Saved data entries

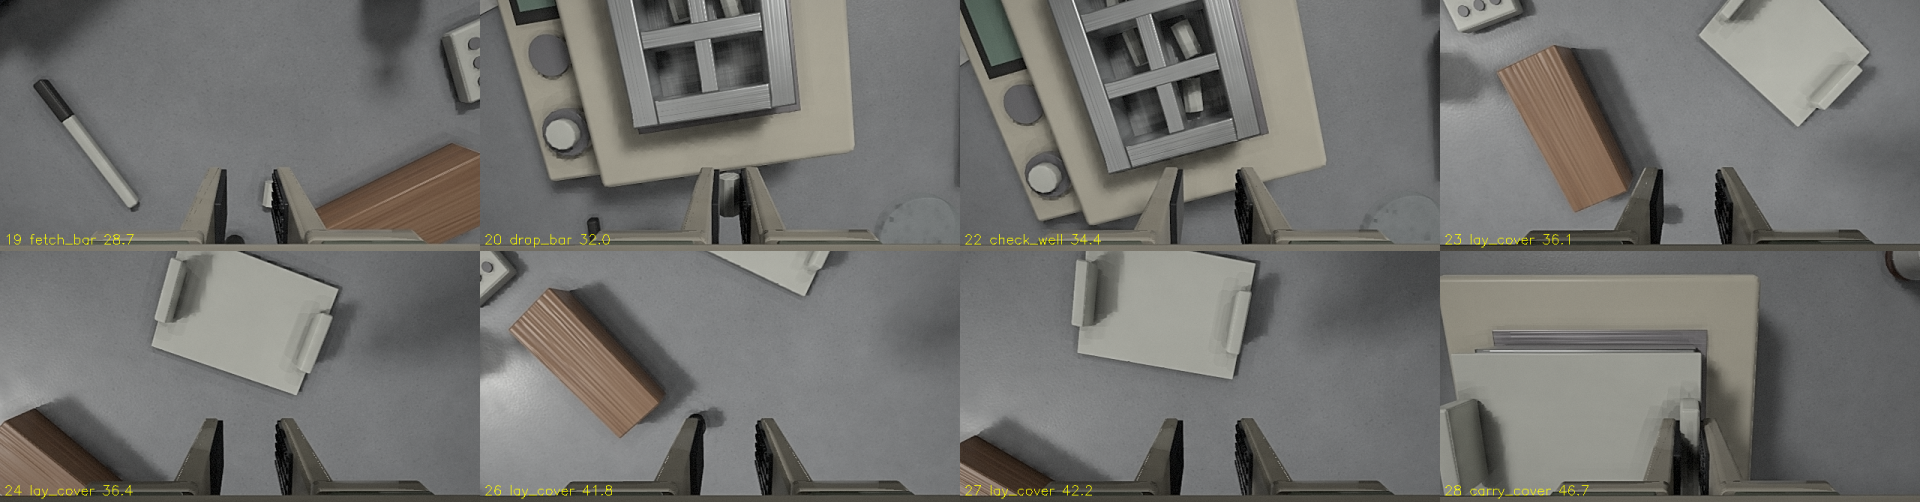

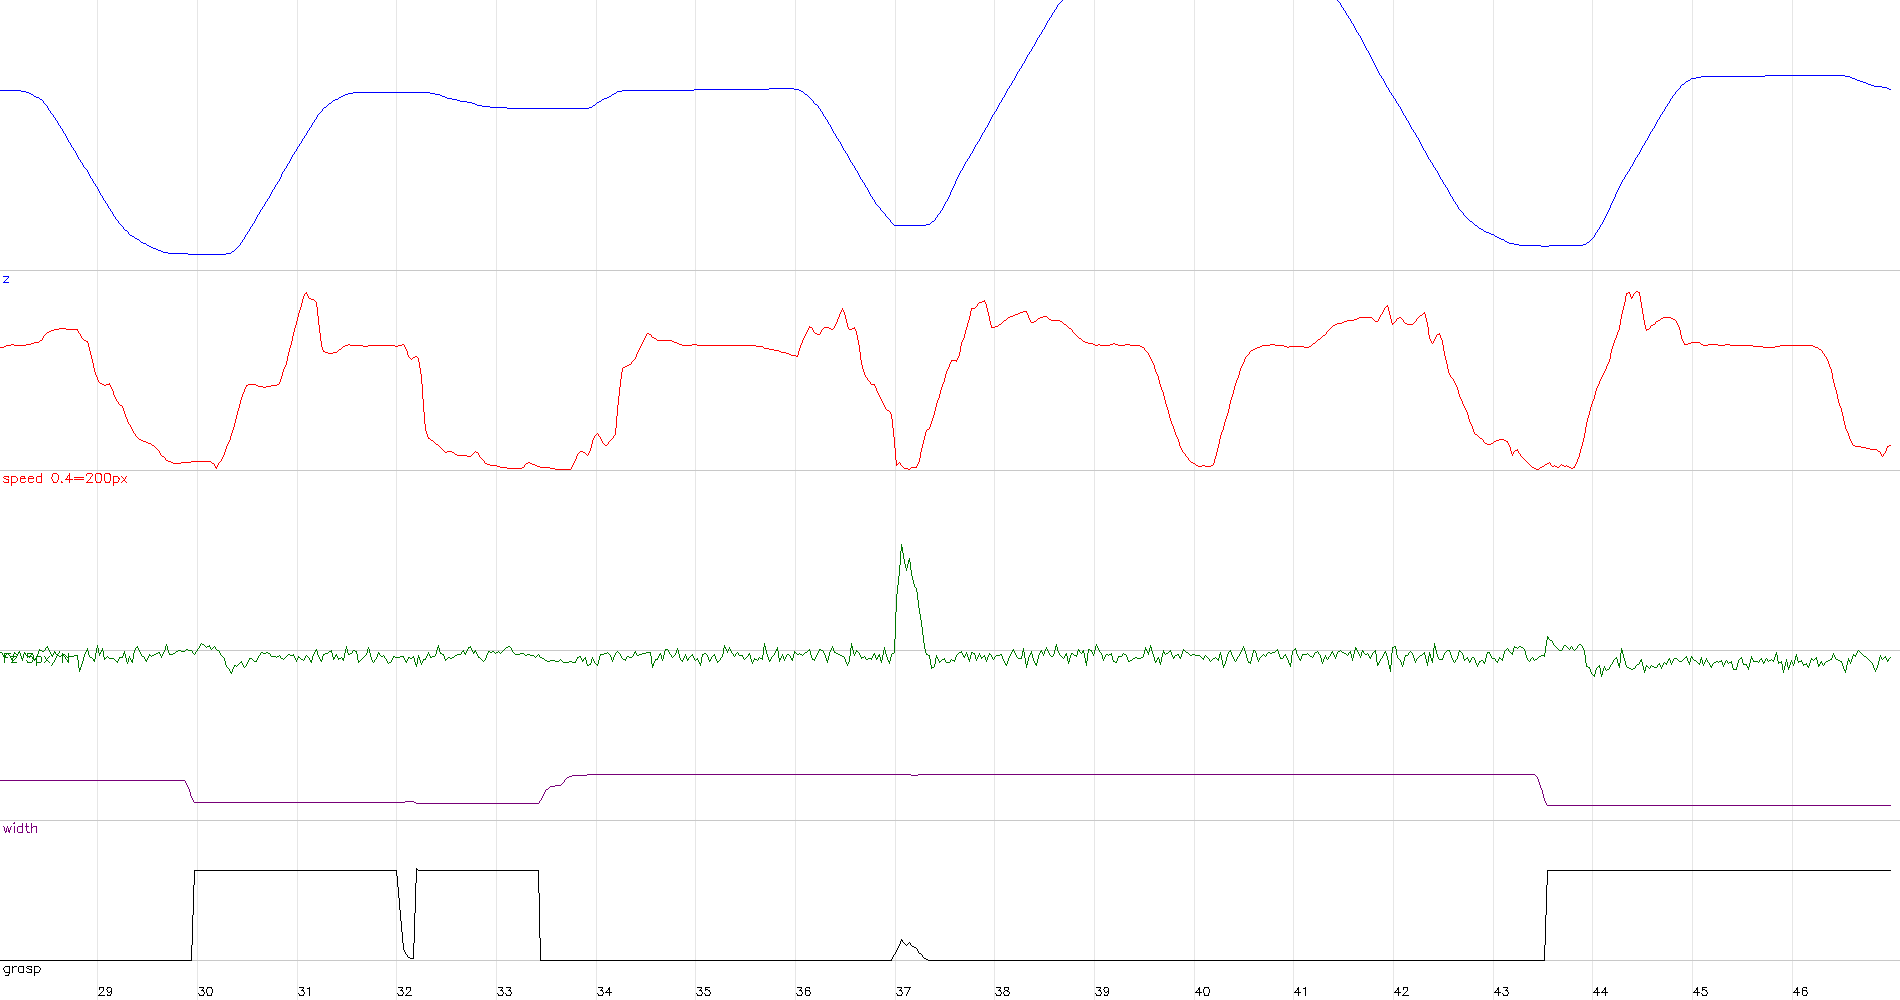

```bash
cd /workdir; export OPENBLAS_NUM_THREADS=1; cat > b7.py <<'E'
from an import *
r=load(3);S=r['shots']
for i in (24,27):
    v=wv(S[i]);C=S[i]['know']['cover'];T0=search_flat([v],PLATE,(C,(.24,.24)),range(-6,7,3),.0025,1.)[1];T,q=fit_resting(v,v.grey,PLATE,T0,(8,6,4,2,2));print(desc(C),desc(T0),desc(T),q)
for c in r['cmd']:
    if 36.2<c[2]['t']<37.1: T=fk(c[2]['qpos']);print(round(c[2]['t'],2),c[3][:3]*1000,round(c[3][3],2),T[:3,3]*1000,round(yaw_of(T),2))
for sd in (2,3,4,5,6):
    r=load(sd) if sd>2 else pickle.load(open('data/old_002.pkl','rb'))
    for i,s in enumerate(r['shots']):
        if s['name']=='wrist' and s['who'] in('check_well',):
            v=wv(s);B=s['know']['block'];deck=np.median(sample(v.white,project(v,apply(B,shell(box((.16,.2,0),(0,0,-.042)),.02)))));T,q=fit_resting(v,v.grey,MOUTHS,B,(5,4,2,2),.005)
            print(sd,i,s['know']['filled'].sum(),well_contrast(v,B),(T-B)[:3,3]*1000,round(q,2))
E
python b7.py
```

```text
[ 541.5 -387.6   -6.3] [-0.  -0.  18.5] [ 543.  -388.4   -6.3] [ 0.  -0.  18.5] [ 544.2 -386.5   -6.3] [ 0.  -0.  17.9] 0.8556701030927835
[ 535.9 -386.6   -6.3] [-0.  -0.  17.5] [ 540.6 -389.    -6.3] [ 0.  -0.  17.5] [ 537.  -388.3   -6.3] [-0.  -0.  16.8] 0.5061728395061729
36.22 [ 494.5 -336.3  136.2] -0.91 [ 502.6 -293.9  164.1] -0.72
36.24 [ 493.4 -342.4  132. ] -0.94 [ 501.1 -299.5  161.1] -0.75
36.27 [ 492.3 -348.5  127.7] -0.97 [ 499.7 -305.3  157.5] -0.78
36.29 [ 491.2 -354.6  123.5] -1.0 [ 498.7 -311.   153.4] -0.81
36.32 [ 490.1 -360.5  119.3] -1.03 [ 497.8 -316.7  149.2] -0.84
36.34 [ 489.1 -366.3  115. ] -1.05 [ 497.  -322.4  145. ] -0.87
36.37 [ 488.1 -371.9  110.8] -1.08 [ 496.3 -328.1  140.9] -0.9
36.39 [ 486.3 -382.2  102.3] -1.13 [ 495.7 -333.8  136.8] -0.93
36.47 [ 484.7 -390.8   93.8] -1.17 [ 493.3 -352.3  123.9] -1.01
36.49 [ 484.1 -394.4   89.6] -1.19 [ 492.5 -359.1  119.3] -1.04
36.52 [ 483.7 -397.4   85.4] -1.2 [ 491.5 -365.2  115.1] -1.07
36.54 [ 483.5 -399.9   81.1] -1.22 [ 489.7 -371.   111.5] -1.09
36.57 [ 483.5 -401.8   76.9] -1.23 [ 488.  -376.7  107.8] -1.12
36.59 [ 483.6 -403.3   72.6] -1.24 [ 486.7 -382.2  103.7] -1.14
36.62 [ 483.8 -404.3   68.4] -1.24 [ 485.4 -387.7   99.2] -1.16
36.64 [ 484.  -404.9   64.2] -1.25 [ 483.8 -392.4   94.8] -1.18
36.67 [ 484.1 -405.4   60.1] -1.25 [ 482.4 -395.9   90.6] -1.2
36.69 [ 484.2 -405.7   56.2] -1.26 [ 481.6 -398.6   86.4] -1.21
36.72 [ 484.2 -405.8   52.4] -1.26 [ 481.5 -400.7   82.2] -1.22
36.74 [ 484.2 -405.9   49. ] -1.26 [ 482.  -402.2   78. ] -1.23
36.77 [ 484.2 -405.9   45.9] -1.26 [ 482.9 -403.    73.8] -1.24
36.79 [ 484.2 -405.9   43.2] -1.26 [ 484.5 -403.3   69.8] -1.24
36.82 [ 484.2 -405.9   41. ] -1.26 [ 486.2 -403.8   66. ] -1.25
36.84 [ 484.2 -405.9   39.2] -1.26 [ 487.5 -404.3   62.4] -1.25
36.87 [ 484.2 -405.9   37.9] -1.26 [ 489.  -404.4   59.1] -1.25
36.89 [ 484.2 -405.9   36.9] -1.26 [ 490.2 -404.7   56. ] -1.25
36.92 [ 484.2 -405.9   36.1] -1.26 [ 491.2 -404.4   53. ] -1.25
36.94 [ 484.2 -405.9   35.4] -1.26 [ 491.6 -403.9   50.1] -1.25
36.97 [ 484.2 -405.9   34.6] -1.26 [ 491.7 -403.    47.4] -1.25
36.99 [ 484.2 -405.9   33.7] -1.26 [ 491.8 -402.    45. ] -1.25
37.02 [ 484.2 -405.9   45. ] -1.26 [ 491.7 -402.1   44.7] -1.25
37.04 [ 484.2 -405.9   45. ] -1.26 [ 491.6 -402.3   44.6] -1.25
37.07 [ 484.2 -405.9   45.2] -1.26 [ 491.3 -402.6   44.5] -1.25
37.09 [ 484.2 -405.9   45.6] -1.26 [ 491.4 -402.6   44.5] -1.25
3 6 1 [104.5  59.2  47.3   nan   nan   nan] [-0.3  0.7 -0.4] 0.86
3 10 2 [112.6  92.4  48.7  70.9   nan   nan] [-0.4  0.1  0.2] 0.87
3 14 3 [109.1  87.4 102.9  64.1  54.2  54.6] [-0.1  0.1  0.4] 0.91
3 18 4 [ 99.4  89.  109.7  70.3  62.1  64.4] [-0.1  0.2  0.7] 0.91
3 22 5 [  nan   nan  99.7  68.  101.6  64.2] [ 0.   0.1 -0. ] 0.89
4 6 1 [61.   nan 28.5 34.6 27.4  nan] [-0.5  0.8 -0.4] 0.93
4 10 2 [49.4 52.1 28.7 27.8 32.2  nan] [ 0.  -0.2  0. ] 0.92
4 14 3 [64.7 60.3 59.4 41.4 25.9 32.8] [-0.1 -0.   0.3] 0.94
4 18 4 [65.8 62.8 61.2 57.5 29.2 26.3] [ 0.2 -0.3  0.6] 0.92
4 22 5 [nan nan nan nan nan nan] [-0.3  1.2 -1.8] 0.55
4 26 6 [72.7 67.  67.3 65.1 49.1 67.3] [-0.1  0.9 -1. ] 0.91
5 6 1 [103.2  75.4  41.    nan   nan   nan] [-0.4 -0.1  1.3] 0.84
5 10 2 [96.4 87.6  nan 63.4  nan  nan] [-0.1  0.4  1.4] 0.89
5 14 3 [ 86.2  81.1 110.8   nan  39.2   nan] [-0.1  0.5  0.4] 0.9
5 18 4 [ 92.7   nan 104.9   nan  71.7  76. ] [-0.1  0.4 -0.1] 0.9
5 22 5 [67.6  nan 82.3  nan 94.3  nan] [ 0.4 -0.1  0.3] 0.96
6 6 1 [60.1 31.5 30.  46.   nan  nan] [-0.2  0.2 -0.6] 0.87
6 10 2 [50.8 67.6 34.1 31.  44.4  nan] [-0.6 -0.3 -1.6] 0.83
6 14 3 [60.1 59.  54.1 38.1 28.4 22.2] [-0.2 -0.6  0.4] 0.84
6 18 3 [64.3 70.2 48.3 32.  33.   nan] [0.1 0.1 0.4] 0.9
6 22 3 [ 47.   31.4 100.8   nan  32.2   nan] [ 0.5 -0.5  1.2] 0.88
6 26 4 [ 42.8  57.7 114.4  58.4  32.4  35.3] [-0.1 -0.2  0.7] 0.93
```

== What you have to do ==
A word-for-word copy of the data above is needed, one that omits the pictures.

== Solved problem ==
```bash
cd /workdir; export OPENBLAS_NUM_THREADS=1; cat > b7.py <<'E'
from an import *
r=load(3);S=r['shots']
for i in (24,27):
    v=wv(S[i]);C=S[i]['know']['cover'];T0=search_flat([v],PLATE,(C,(.24,.24)),range(-6,7,3),.0025,1.)[1];T,q=fit_resting(v,v.grey,PLATE,T0,(8,6,4,2,2));print(desc(C),desc(T0),desc(T),q)
for c in r['cmd']:
    if 36.2<c[2]['t']<37.1: T=fk(c[2]['qpos']);print(round(c[2]['t'],2),c[3][:3]*1000,round(c[3][3],2),T[:3,3]*1000,round(yaw_of(T),2))
for sd in (2,3,4,5,6):
    r=load(sd) if sd>2 else pickle.load(open('data/old_002.pkl','rb'))
    for i,s in enumerate(r['shots']):
        if s['name']=='wrist' and s['who'] in('check_well',):
            v=wv(s);B=s['know']['block'];deck=np.median(sample(v.white,project(v,apply(B,shell(box((.16,.2,0),(0,0,-.042)),.02)))));T,q=fit_resting(v,v.grey,MOUTHS,B,(5,4,2,2),.005)
            print(sd,i,s['know']['filled'].sum(),well_contrast(v,B),(T-B)[:3,3]*1000,round(q,2))
E
python b7.py
```

```text
[ 541.5 -387.6   -6.3] [-0.  -0.  18.5] [ 543.  -388.4   -6.3] [ 0.  -0.  18.5] [ 544.2 -386.5   -6.3] [ 0.  -0.  17.9] 0.8556701030927835
[ 535.9 -386.6   -6.3] [-0.  -0.  17.5] [ 540.6 -389.    -6.3] [ 0.  -0.  17.5] [ 537.  -388.3   -6.3] [-0.  -0.  16.8] 0.5061728395061729
36.22 [ 494.5 -336.3  136.2] -0.91 [ 502.6 -293.9  164.1] -0.72
36.24 [ 493.4 -342.4  132. ] -0.94 [ 501.1 -299.5  161.1] -0.75
36.27 [ 492.3 -348.5  127.7] -0.97 [ 499.7 -305.3  157.5] -0.78
36.29 [ 491.2 -354.6  123.5] -1.0 [ 498.7 -311.   153.4] -0.81
36.32 [ 490.1 -360.5  119.3] -1.03 [ 497.8 -316.7  149.2] -0.84
36.34 [ 489.1 -366.3  115. ] -1.05 [ 497.  -322.4  145. ] -0.87
36.37 [ 488.1 -371.9  110.8] -1.08 [ 496.3 -328.1  140.9] -0.9
36.39 [ 486.3 -382.2  102.3] -1.13 [ 495.7 -333.8  136.8] -0.93
36.47 [ 484.7 -390.8   93.8] -1.17 [ 493.3 -352.3  123.9] -1.01
36.49 [ 484.1 -394.4   89.6] -1.19 [ 492.5 -359.1  119.3] -1.04
36.52 [ 483.7 -397.4   85.4] -1.2 [ 491.5 -365.2  115.1] -1.07
36.54 [ 483.5 -399.9   81.1] -1.22 [ 489.7 -371.   111.5] -1.09
36.57 [ 483.5 -401.8   76.9] -1.23 [ 488.  -376.7  107.8] -1.12
36.59 [ 483.6 -403.3   72.6] -1.24 [ 486.7 -382.2  103.7] -1.14
36.62 [ 483.8 -404.3   68.4] -1.24 [ 485.4 -387.7   99.2] -1.16
36.64 [ 484.  -404.9   64.2] -1.25 [ 483.8 -392.4   94.8] -1.18
36.67 [ 484.1 -405.4   60.1] -1.25 [ 482.4 -395.9   90.6] -1.2
36.69 [ 484.2 -405.7   56.2] -1.26 [ 481.6 -398.6   86.4] -1.21
36.72 [ 484.2 -405.8   52.4] -1.26 [ 481.5 -400.7   82.2] -1.22
36.74 [ 484.2 -405.9   49. ] -1.26 [ 482.  -402.2   78. ] -1.23
36.77 [ 484.2 -405.9   45.9] -1.26 [ 482.9 -403.    73.8] -1.24
36.79 [ 484.2 -405.9   43.2] -1.26 [ 484.5 -403.3   69.8] -1.24
36.82 [ 484.2 -405.9   41. ] -1.26 [ 486.2 -403.8   66. ] -1.25
36.84 [ 484.2 -405.9   39.2] -1.26 [ 487.5 -404.3   62.4] -1.25
36.87 [ 484.2 -405.9   37.9] -1.26 [ 489.  -404.4   59.1] -1.25
36.89 [ 484.2 -405.9   36.9] -1.26 [ 490.2 -404.7   56. ] -1.25
36.92 [ 484.2 -405.9   36.1] -1.26 [ 491.2 -404.4   53. ] -1.25
36.94 [ 484.2 -405.9   35.4] -1.26 [ 491.6 -403.9   50.1] -1.25
36.97 [ 484.2 -405.9   34.6] -1.26 [ 491.7 -403.    47.4] -1.25
36.99 [ 484.2 -405.9   33.7] -1.26 [ 491.8 -402.    45. ] -1.25
37.02 [ 484.2 -405.9   45. ] -1.26 [ 491.7 -402.1   44.7] -1.25
37.04 [ 484.2 -405.9   45. ] -1.26 [ 491.6 -402.3   44.6] -1.25
37.07 [ 484.2 -405.9   45.2] -1.26 [ 491.3 -402.6   44.5] -1.25
37.09 [ 484.2 -405.9   45.6] -1.26 [ 491.4 -402.6   44.5] -1.25
3 6 1 [104.5  59.2  47.3   nan   nan   nan] [-0.3  0.7 -0.4] 0.86
3 10 2 [112.6  92.4  48.7  70.9   nan   nan] [-0.4  0.1  0.2] 0.87
3 14 3 [109.1  87.4 102.9  64.1  54.2  54.6] [-0.1  0.1  0.4] 0.91
3 18 4 [ 99.4  89.  109.7  70.3  62.1  64.4] [-0.1  0.2  0.7] 0.91
3 22 5 [  nan   nan  99.7  68.  101.6  64.2] [ 0.   0.1 -0. ] 0.89
4 6 1 [61.   nan 28.5 34.6 27.4  nan] [-0.5  0.8 -0.4] 0.93
4 10 2 [49.4 52.1 28.7 27.8 32.2  nan] [ 0.  -0.2  0. ] 0.92
4 14 3 [64.7 60.3 59.4 41.4 25.9 32.8] [-0.1 -0.   0.3] 0.94
4 18 4 [65.8 62.8 61.2 57.5 29.2 26.3] [ 0.2 -0.3  0.6] 0.92
4 22 5 [nan nan nan nan nan nan] [-0.3  1.2 -1.8] 0.55
4 26 6 [72.7 67.  67.3 65.1 49.1 67.3] [-0.1  0.9 -1. ] 0.91
5 6 1 [103.2  75.4  41.    nan   nan   nan] [-0.4 -0.1  1.3] 0.84
5 10 2 [96.4 87.6  nan 63.4  nan  nan] [-0.1  0.4  1.4] 0.89
5 14 3 [ 86.2  81.1 110.8   nan  39.2   nan] [-0.1  0.5  0.4] 0.9
5 18 4 [ 92.7   nan 104.9   nan  71.7  76. ] [-0.1  0.4 -0.1] 0.9
5 22 5 [67.6  nan 82.3  nan 94.3  nan] [ 0.4 -0.1  0.3] 0.96
6 6 1 [60.1 31.5 30.  46.   nan  nan] [-0.2  0.2 -0.6] 0.87
6 10 2 [50.8 67.6 34.1 31.  44.4  nan] [-0.6 -0.3 -1.6] 0.83
6 14 3 [60.1 59.  54.1 38.1 28.4 22.2] [-0.2 -0.6  0.4] 0.84
6 18 3 [64.3 70.2 48.3 32.  33.   nan] [0.1 0.1 0.4] 0.9
6 22 3 [ 47.   31.4 100.8   nan  32.2   nan] [ 0.5 -0.5  1.2] 0.88
6 26 4 [ 42.8  57.7 114.4  58.4  32.4  35.3] [-0.1 -0.2  0.7] 0.93
```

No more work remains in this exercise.